恥を知れ

日本は恥の文化、だという。

ホントかよ?と思う。恥は極力隠したい、という方の意味なんかいな。

歴史的事実や、法的正当性の追求は大事だ。だが、一番大事なのは心ではないか?

日本には忘れたい過去がある。お莫迦な妄想に取り憑かれた自称インテリどもが起こした戦争だ。別に正義だ悪だといいたいわけじゃない。ただ、見込みのまったくない大変愚かな行為だった、というだけだ。
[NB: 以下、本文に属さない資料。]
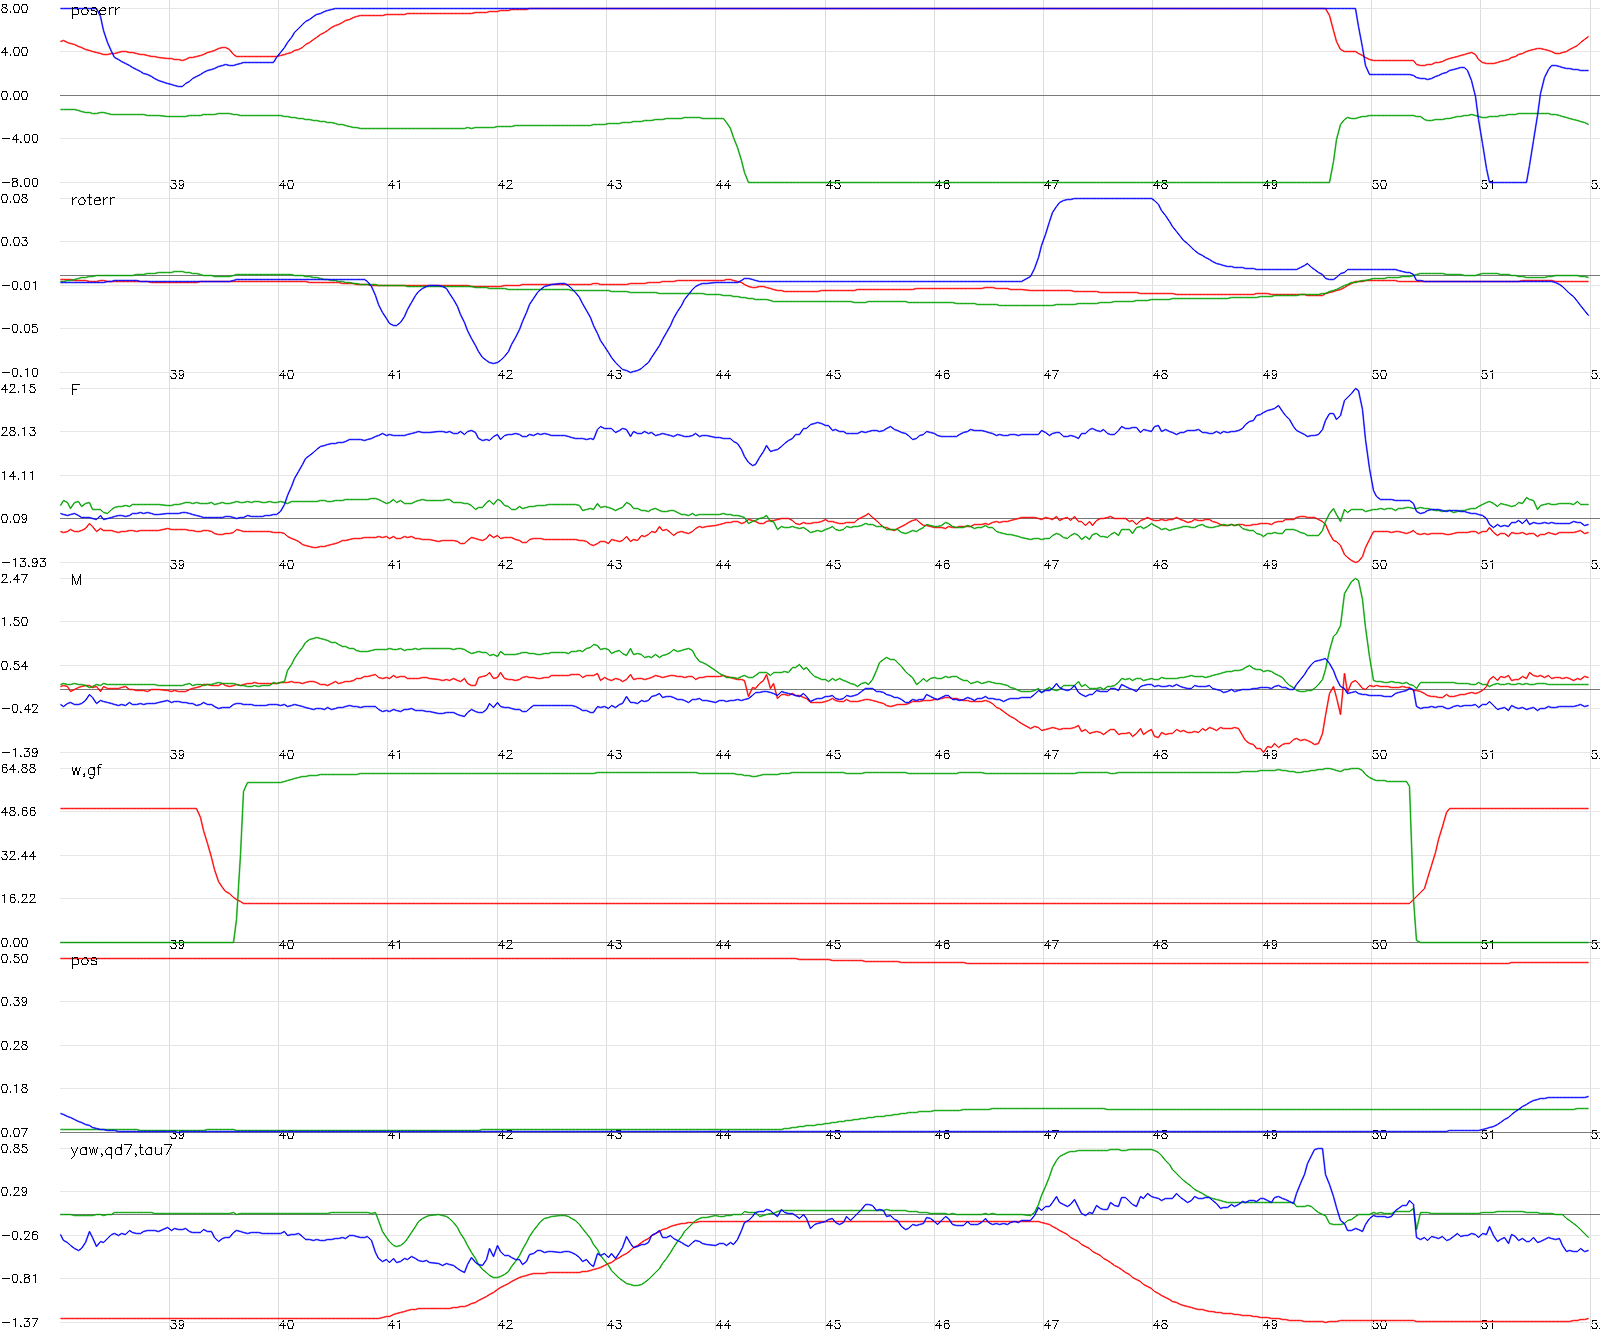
そして、天皇というただひとりの人間を守るために、その見込みのない戦争に見切りをつけるのが3週間遅れたお蔭で、何十万という人間が死ぬことになったあの戦争だ。プライベート(一兵卒)ではない、一応、敗戦責任を一身に負うべき当時の総大将だ。順番が逆じゃないのかな。

完膚なきまでの敗北だった。ゲームならいい、自分がしおたれるだけだ。だが、現実には日本人だけでなく、数多の隣人たちを巻き添えにしたのだ。
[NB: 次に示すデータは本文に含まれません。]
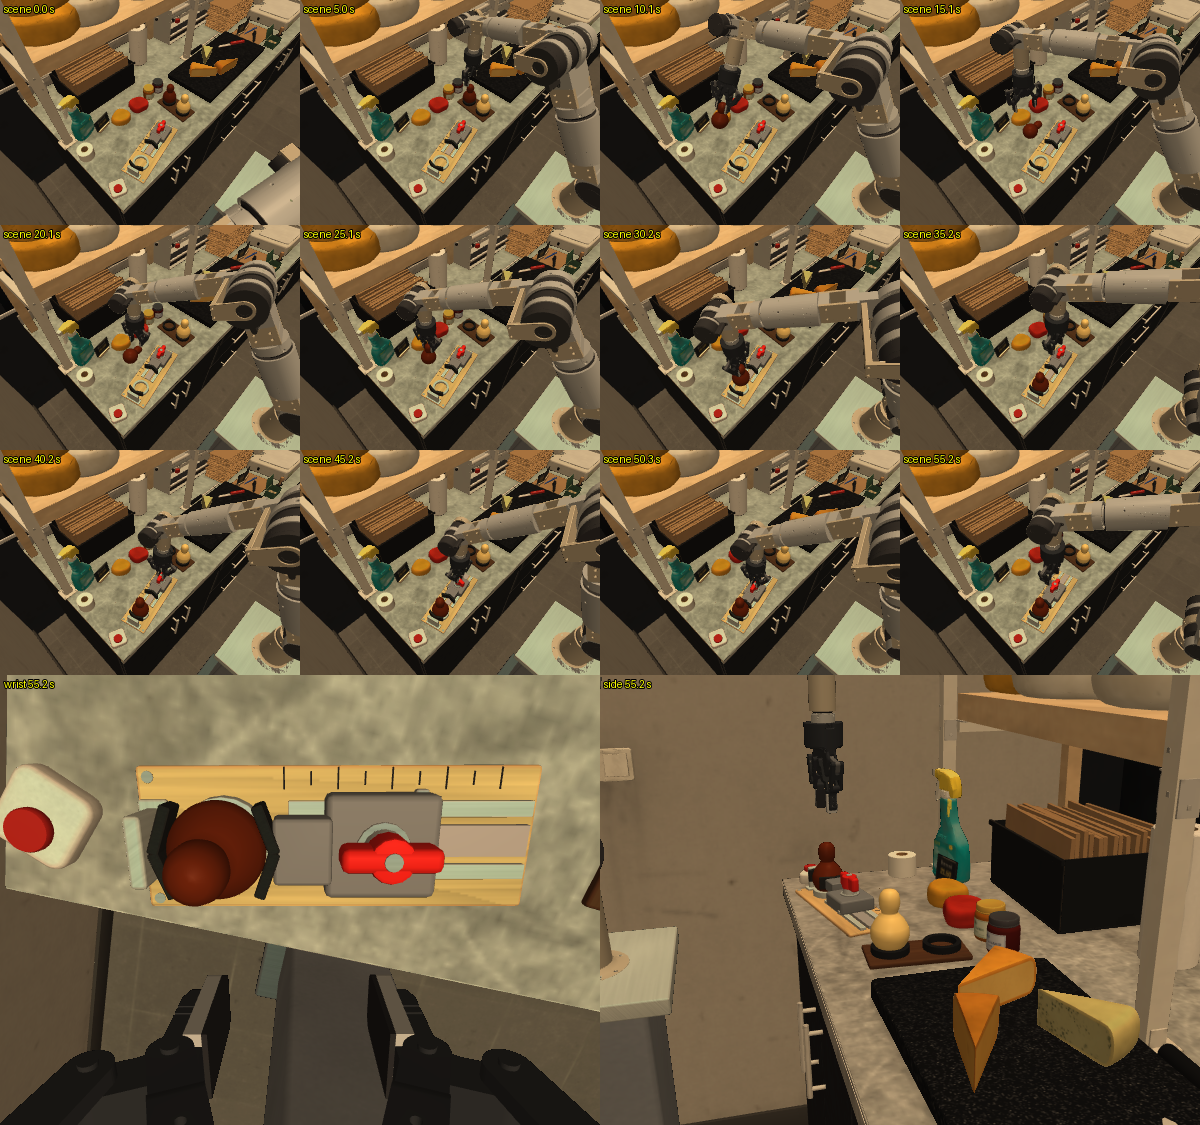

国民はみんな大迷惑を蒙った。だから早く忘れたい。だが、割を食った隣人たちがことあるごとに過去を話題にし、責めるので、痛みを忘れたくても忘れられない。しかも次から次に、金銭的要求までされる。こちらはもう充分弁償は済ませた、というつもりだ。しかも、非難の内容が大袈裟だったり、記憶と食い違ってる気がする。逆切れしたくなるのもわかる。

だが、恥を知る、とはどういうことか。天に対して、ひいてはオノレの心に対して、赤心で向かい合い、偽らないことではないか。隣人たちにはもう60年も前のことなど忘れて、仲良くやって欲しい、自分たちのよさも認めてほしい、なるほど、本音のところだ。じゃあ、原爆落とされたことも、ソ連に裏切られたことも、亡くした家族たちのことも忘れればいい。どのみちもう100年もすれば、クリスマスとかハロウィンみたいに本来の意味など忘れてただのお祭りになる。それができないのなら、少なくともひとりひとりは真摯に相手の非難に向き合うべきではないか。別に彼らだって、本音は金をせびりたくっていつまでも過去にこだわるわけではあるまい。日本人が広島、長崎を思うときと同じ感情だ。加害者のはずのひとびとが、まったく自分たちの痛みを理解していない、しようとすらしない。そういうことが充分に共感できる経験を日本人もしてきたんじゃないのか。アメリカまで出かけていってまで世界に訴えようとした気持ちは、拉致被害者の映画を持っていくのと同じ、已むに已まれぬ思いではないのか。北朝鮮も日本もそれは事実誤認だ、解決済みだ、という。どう違うというのか。

恥を知れ、安倍。恥を知れ、知識人。恥を知れ、マスコミ。恥を知れ、日本。